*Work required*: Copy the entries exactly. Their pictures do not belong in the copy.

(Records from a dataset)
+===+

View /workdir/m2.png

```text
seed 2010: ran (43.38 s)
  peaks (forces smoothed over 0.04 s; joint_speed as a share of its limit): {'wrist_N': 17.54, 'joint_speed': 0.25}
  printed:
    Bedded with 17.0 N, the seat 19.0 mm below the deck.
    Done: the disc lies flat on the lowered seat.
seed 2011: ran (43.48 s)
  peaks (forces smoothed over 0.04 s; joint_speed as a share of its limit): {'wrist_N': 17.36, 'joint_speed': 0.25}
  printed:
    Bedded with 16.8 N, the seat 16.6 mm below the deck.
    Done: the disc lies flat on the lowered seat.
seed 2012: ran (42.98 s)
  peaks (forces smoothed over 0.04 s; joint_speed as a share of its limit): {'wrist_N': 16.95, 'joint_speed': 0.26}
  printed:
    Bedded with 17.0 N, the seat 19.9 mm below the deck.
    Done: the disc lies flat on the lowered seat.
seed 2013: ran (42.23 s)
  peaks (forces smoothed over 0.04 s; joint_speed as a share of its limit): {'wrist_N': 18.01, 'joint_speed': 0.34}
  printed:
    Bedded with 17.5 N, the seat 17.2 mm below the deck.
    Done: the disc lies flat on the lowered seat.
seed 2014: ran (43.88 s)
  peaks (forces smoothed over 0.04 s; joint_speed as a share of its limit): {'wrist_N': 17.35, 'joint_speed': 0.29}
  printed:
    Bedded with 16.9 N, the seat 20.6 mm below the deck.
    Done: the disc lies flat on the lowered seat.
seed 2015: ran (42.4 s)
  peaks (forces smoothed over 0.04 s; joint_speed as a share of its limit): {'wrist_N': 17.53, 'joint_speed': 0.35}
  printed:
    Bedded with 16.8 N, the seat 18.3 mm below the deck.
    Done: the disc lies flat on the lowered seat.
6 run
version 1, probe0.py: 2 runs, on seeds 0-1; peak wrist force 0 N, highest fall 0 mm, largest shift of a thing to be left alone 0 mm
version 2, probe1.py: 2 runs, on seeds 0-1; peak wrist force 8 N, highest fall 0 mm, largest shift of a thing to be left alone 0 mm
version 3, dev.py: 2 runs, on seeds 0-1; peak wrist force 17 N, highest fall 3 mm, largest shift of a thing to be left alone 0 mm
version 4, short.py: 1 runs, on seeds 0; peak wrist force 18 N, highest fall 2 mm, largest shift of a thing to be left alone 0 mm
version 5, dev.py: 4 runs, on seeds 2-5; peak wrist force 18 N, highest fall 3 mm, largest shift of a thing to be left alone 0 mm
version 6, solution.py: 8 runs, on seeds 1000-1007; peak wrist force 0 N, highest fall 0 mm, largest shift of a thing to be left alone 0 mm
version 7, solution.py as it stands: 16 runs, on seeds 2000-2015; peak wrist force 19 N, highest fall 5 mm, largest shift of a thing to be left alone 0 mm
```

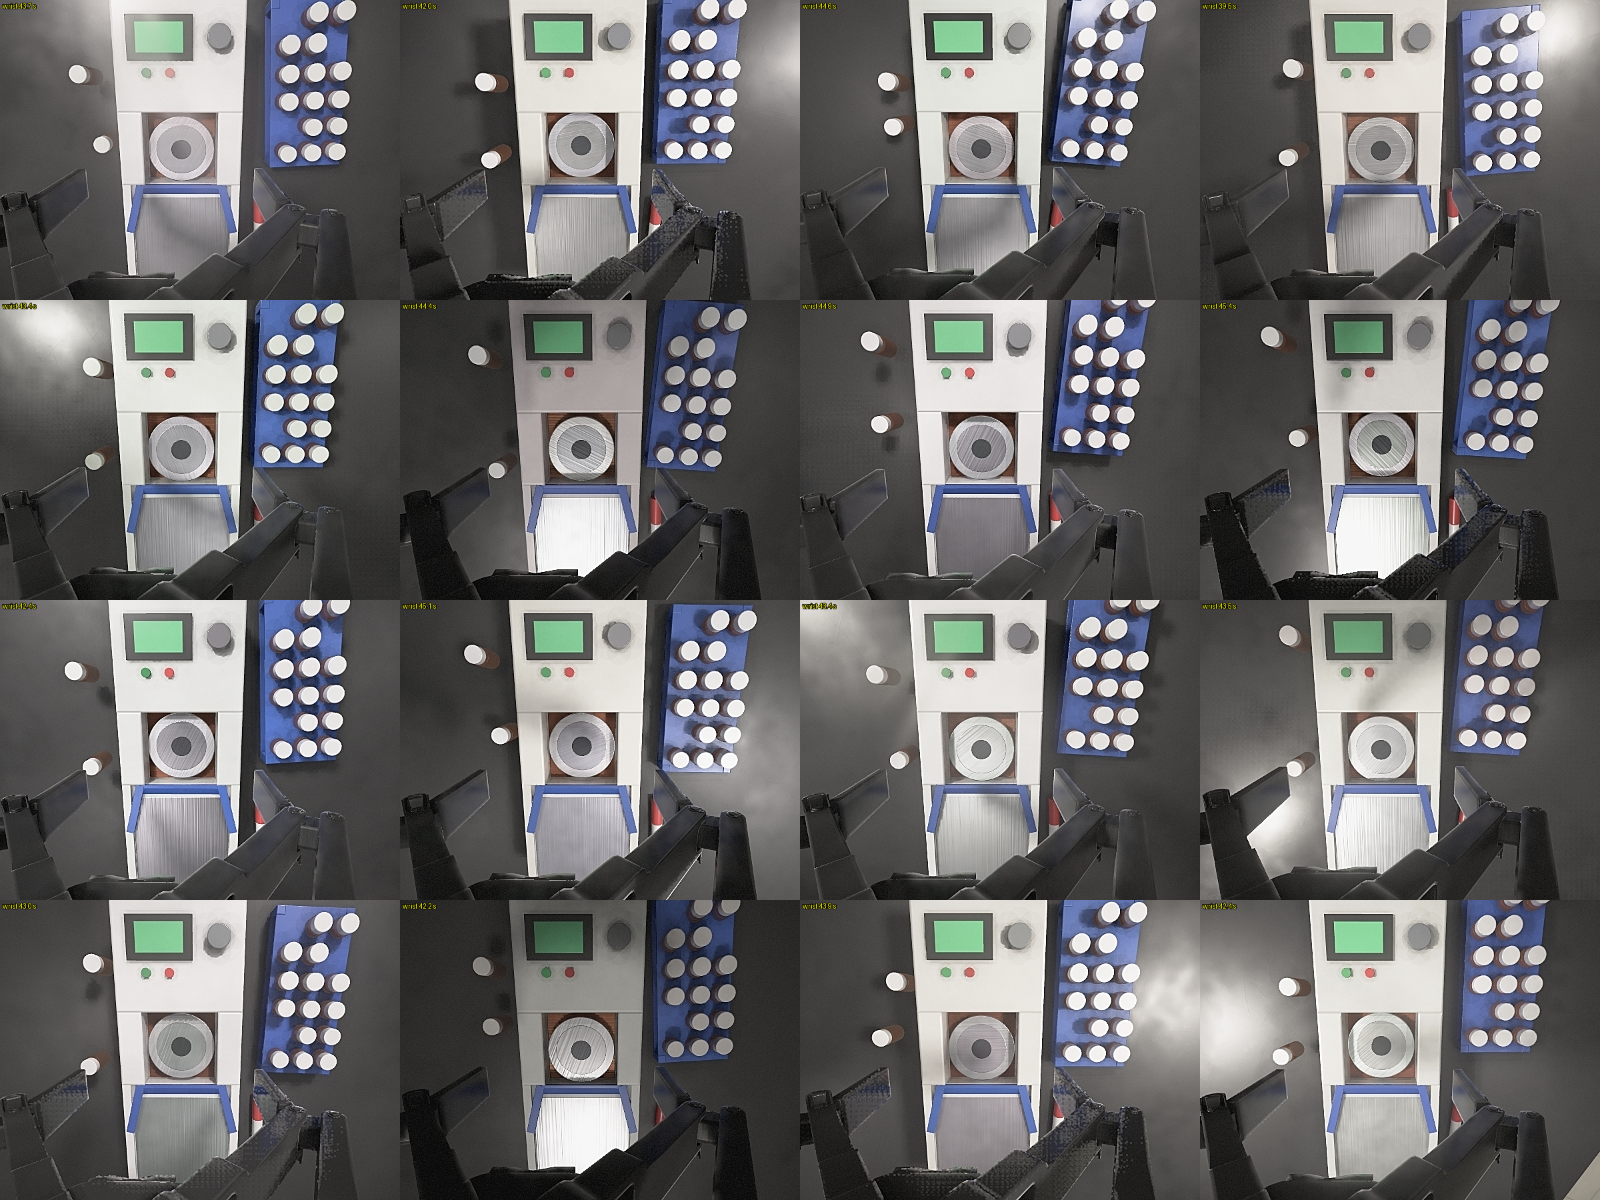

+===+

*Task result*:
View /workdir/m2.png

```text
seed 2010: ran (43.38 s)
  peaks (forces smoothed over 0.04 s; joint_speed as a share of its limit): {'wrist_N': 17.54, 'joint_speed': 0.25}
  printed:
    Bedded with 17.0 N, the seat 19.0 mm below the deck.
    Done: the disc lies flat on the lowered seat.
seed 2011: ran (43.48 s)
  peaks (forces smoothed over 0.04 s; joint_speed as a share of its limit): {'wrist_N': 17.36, 'joint_speed': 0.25}
  printed:
    Bedded with 16.8 N, the seat 16.6 mm below the deck.
    Done: the disc lies flat on the lowered seat.
seed 2012: ran (42.98 s)
  peaks (forces smoothed over 0.04 s; joint_speed as a share of its limit): {'wrist_N': 16.95, 'joint_speed': 0.26}
  printed:
    Bedded with 17.0 N, the seat 19.9 mm below the deck.
    Done: the disc lies flat on the lowered seat.
seed 2013: ran (42.23 s)
  peaks (forces smoothed over 0.04 s; joint_speed as a share of its limit): {'wrist_N': 18.01, 'joint_speed': 0.34}
  printed:
    Bedded with 17.5 N, the seat 17.2 mm below the deck.
    Done: the disc lies flat on the lowered seat.
seed 2014: ran (43.88 s)
  peaks (forces smoothed over 0.04 s; joint_speed as a share of its limit): {'wrist_N': 17.35, 'joint_speed': 0.29}
  printed:
    Bedded with 16.9 N, the seat 20.6 mm below the deck.
    Done: the disc lies flat on the lowered seat.
seed 2015: ran (42.4 s)
  peaks (forces smoothed over 0.04 s; joint_speed as a share of its limit): {'wrist_N': 17.53, 'joint_speed': 0.35}
  printed:
    Bedded with 16.8 N, the seat 18.3 mm below the deck.
    Done: the disc lies flat on the lowered seat.
6 run
version 1, probe0.py: 2 runs, on seeds 0-1; peak wrist force 0 N, highest fall 0 mm, largest shift of a thing to be left alone 0 mm
version 2, probe1.py: 2 runs, on seeds 0-1; peak wrist force 8 N, highest fall 0 mm, largest shift of a thing to be left alone 0 mm
version 3, dev.py: 2 runs, on seeds 0-1; peak wrist force 17 N, highest fall 3 mm, largest shift of a thing to be left alone 0 mm
version 4, short.py: 1 runs, on seeds 0; peak wrist force 18 N, highest fall 2 mm, largest shift of a thing to be left alone 0 mm
version 5, dev.py: 4 runs, on seeds 2-5; peak wrist force 18 N, highest fall 3 mm, largest shift of a thing to be left alone 0 mm
version 6, solution.py: 8 runs, on seeds 1000-1007; peak wrist force 0 N, highest fall 0 mm, largest shift of a thing to be left alone 0 mm
version 7, solution.py as it stands: 16 runs, on seeds 2000-2015; peak wrist force 19 N, highest fall 5 mm, largest shift of a thing to be left alone 0 mm
```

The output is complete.